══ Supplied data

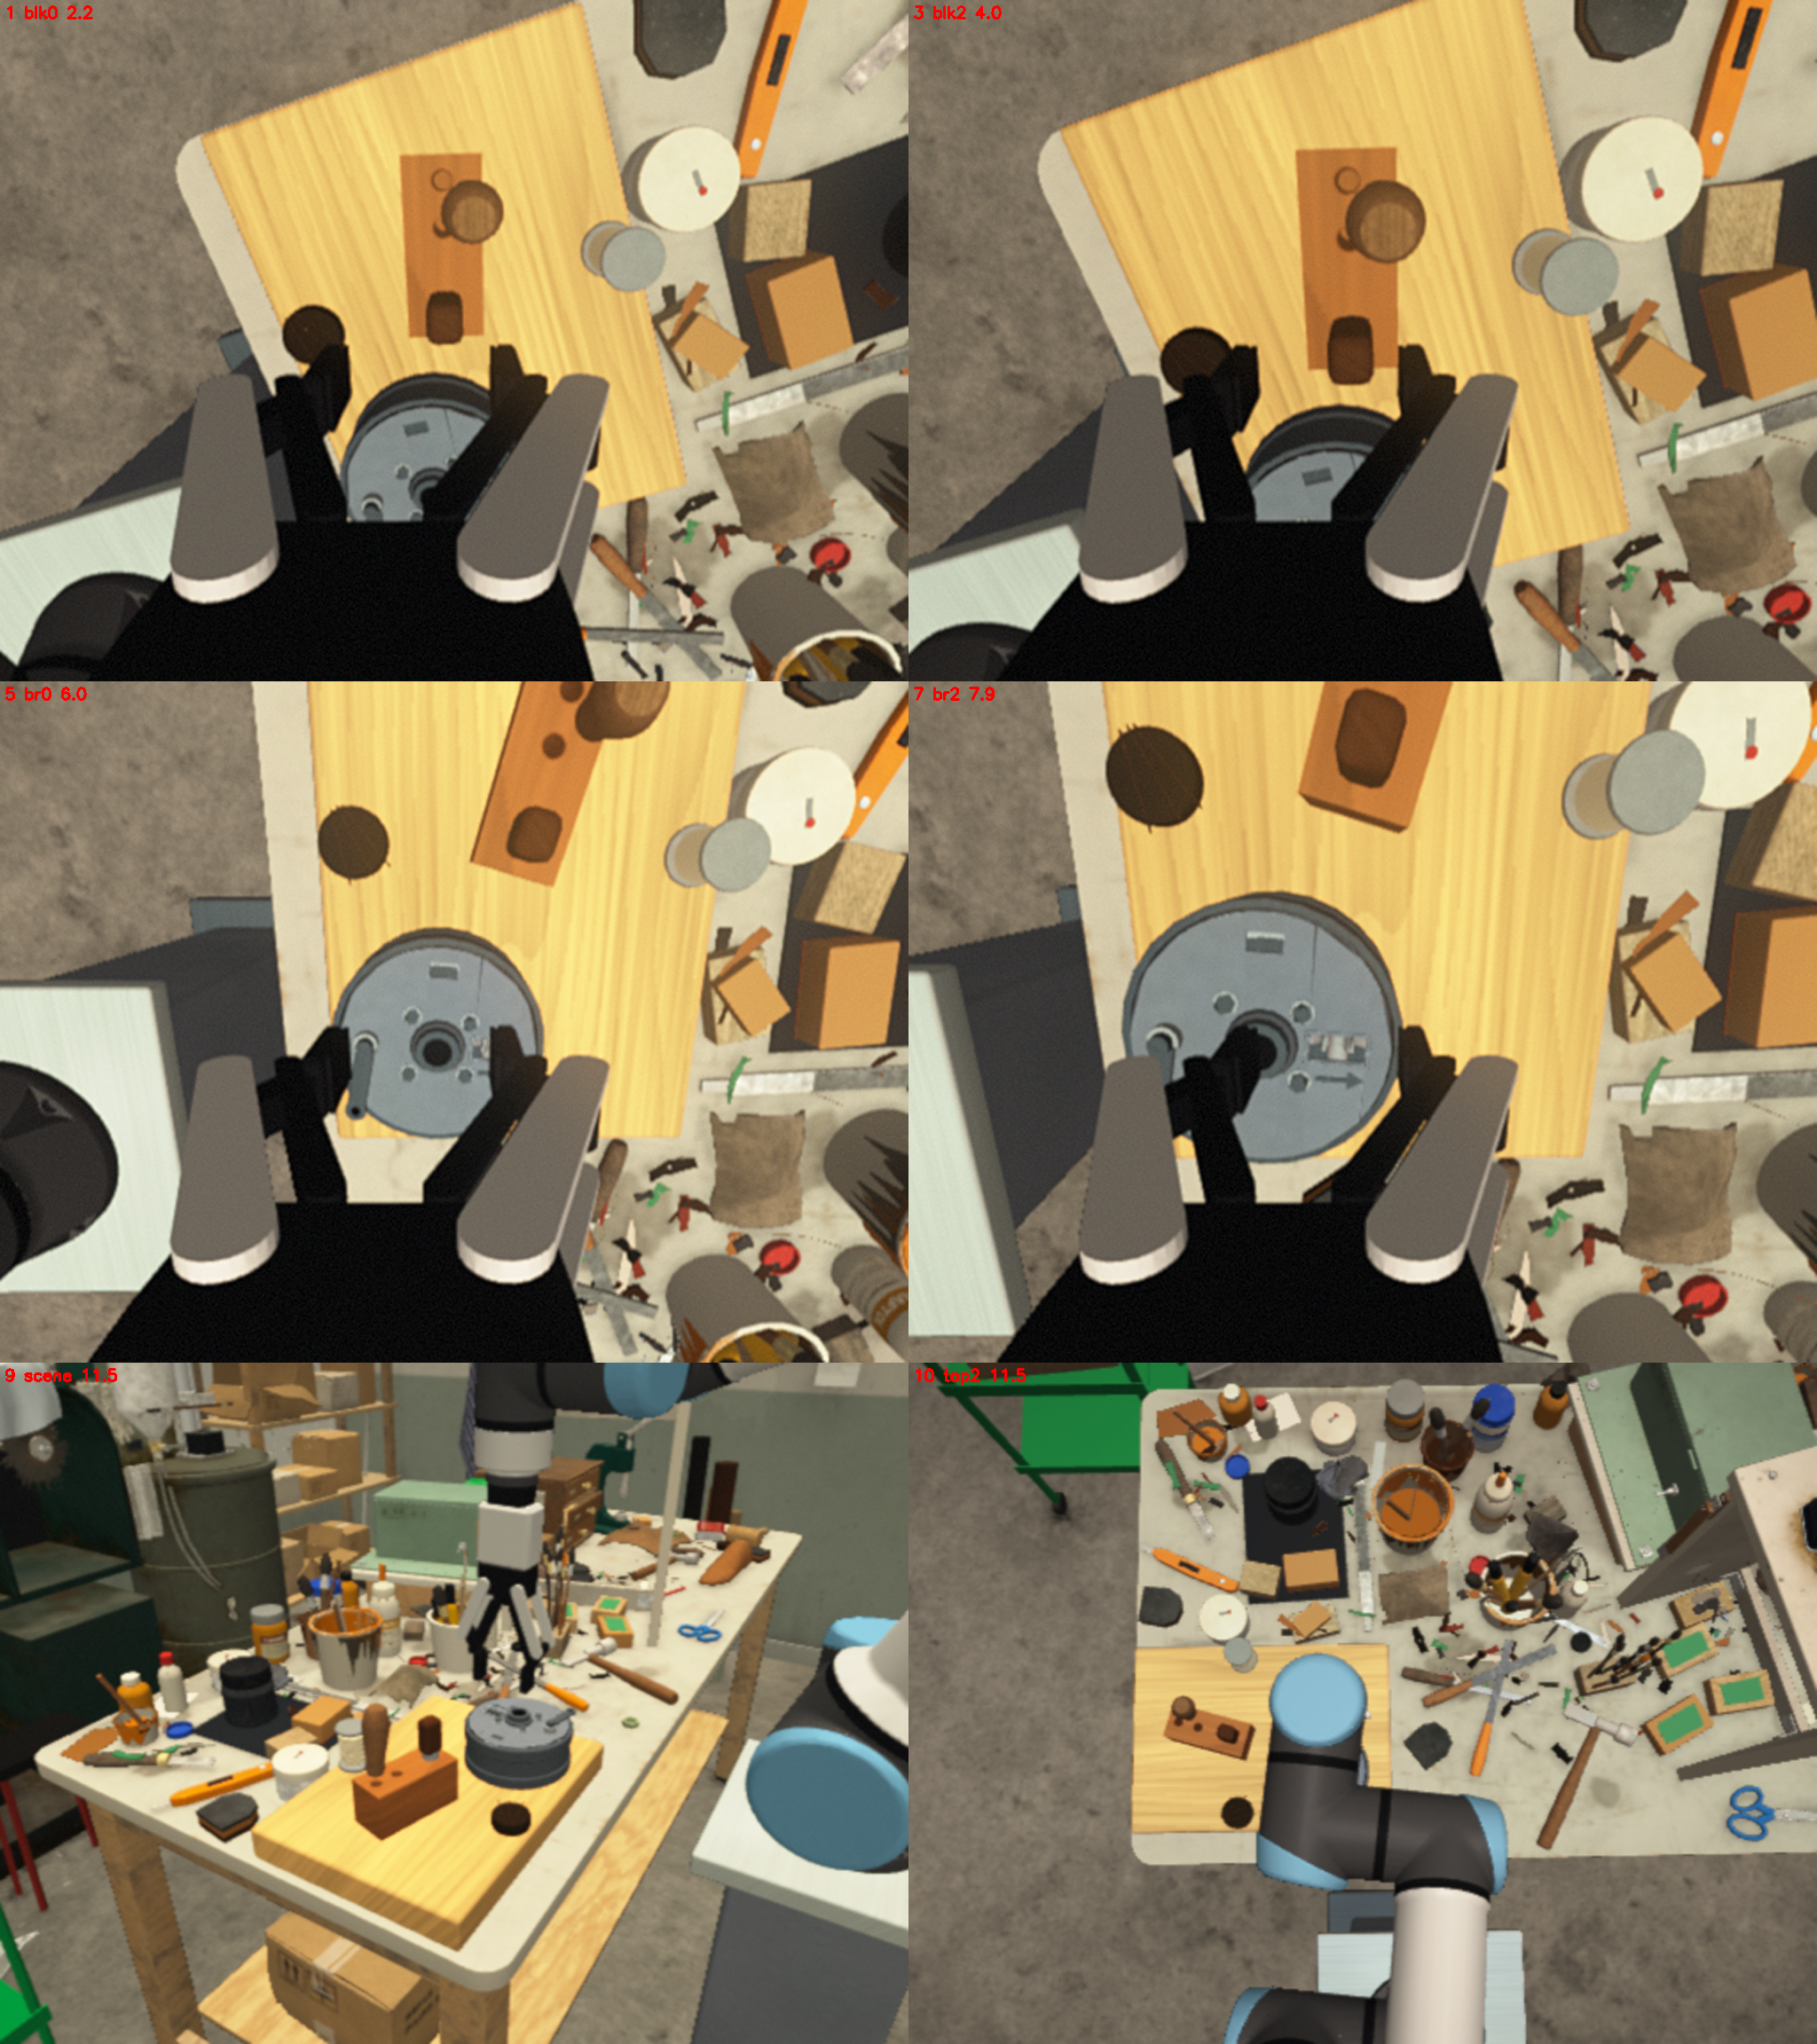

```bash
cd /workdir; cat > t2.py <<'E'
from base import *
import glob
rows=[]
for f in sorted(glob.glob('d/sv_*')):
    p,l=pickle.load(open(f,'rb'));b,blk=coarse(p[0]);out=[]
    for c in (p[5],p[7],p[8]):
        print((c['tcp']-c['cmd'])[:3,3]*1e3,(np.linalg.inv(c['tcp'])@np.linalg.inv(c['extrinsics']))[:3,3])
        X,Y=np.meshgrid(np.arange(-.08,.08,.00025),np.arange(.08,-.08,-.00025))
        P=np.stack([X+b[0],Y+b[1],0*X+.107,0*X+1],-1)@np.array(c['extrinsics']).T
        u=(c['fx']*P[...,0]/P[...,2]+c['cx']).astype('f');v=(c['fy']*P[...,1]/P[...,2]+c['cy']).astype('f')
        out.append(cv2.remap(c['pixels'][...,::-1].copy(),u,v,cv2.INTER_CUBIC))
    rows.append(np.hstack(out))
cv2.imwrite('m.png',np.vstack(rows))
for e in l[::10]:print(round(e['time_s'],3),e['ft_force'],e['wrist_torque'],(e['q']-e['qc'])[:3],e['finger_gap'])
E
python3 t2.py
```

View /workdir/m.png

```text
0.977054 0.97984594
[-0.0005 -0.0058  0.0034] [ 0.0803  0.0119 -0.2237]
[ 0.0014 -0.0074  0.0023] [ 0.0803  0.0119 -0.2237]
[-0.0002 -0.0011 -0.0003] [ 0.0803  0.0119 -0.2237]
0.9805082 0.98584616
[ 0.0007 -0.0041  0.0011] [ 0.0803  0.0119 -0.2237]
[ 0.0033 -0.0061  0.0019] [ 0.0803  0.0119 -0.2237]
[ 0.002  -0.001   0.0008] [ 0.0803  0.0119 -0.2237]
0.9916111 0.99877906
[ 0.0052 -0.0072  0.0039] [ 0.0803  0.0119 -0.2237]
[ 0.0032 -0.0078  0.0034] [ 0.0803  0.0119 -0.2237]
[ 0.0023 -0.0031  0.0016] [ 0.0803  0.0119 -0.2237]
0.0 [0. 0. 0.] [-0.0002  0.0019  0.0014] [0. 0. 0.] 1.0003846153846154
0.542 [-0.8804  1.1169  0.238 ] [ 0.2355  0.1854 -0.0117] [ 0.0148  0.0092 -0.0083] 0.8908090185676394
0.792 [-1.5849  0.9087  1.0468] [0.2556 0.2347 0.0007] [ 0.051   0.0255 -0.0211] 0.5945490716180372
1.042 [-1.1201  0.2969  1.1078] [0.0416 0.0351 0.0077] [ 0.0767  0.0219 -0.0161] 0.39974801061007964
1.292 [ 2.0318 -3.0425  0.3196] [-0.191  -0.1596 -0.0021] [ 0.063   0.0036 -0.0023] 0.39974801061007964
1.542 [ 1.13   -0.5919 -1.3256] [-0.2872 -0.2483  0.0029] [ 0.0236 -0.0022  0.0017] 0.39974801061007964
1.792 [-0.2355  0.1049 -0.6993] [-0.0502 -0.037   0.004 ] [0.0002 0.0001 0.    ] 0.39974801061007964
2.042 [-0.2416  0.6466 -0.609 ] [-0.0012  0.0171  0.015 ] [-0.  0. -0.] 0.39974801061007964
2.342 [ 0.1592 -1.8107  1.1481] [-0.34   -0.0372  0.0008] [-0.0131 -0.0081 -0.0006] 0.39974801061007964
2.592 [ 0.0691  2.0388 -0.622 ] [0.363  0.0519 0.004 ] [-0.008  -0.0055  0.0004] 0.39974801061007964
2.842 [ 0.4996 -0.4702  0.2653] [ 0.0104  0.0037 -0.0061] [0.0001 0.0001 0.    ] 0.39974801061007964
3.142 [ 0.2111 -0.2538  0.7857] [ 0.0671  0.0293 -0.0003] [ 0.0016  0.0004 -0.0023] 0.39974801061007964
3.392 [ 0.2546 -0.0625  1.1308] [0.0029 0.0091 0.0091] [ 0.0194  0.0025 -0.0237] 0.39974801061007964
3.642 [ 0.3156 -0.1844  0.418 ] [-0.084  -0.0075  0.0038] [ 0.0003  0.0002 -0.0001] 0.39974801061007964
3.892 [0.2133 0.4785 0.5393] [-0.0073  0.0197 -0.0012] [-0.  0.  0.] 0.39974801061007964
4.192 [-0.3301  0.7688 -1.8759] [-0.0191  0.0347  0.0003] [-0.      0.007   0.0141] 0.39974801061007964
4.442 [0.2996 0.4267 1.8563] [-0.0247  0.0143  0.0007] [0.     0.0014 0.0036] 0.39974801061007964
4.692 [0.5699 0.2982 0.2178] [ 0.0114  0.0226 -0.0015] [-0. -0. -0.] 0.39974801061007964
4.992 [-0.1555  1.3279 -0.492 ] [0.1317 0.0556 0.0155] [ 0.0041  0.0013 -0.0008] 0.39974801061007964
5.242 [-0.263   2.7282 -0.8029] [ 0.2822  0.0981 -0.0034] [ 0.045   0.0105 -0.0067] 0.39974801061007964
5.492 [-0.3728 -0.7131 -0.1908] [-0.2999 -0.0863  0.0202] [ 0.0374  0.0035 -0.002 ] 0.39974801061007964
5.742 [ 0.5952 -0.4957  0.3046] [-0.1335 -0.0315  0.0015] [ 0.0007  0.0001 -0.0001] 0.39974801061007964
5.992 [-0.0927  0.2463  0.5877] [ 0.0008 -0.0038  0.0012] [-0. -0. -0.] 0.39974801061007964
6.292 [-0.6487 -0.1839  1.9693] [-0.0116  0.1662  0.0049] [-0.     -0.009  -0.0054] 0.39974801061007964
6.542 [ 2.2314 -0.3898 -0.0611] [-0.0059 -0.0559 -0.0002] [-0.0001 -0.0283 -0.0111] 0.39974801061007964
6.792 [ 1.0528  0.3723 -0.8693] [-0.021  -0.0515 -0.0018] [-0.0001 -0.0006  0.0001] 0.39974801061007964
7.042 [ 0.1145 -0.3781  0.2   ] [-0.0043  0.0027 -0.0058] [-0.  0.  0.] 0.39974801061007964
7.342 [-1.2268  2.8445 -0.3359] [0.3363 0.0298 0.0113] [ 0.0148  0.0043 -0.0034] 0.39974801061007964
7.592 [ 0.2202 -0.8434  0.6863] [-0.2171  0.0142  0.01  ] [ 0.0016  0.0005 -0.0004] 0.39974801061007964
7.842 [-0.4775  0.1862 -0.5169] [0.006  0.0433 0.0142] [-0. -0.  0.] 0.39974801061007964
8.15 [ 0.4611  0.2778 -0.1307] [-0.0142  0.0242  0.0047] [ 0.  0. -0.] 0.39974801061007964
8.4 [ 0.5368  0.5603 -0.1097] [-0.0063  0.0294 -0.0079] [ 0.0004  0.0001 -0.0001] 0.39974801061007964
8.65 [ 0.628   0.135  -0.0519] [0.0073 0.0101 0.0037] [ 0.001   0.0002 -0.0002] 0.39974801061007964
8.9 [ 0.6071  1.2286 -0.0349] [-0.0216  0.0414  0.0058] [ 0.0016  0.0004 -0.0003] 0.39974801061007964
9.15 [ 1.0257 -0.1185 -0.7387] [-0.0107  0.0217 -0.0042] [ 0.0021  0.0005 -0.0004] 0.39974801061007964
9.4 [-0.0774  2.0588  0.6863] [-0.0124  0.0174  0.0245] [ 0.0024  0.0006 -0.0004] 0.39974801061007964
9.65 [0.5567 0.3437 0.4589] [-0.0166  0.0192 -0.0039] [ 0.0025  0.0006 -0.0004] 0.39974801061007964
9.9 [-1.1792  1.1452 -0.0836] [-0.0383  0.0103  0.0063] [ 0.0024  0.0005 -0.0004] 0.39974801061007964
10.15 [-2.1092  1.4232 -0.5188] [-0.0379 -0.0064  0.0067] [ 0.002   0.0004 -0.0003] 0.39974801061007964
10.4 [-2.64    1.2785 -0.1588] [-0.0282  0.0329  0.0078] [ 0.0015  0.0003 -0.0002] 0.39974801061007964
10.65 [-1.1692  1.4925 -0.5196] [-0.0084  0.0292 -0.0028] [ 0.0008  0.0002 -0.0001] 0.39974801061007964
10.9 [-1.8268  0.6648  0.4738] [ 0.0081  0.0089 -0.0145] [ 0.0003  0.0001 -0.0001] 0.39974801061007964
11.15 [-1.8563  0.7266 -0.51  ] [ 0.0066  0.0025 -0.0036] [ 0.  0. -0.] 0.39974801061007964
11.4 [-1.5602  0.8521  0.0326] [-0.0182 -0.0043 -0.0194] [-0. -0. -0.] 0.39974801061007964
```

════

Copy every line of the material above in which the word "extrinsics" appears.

        print((c['tcp']-c['cmd'])[:3,3]*1e3,(np.linalg.inv(c['tcp'])@np.linalg.inv(c['extrinsics']))[:3,3])
        P=np.stack([X+b[0],Y+b[1],0*X+.107,0*X+1],-1)@np.array(c['extrinsics']).T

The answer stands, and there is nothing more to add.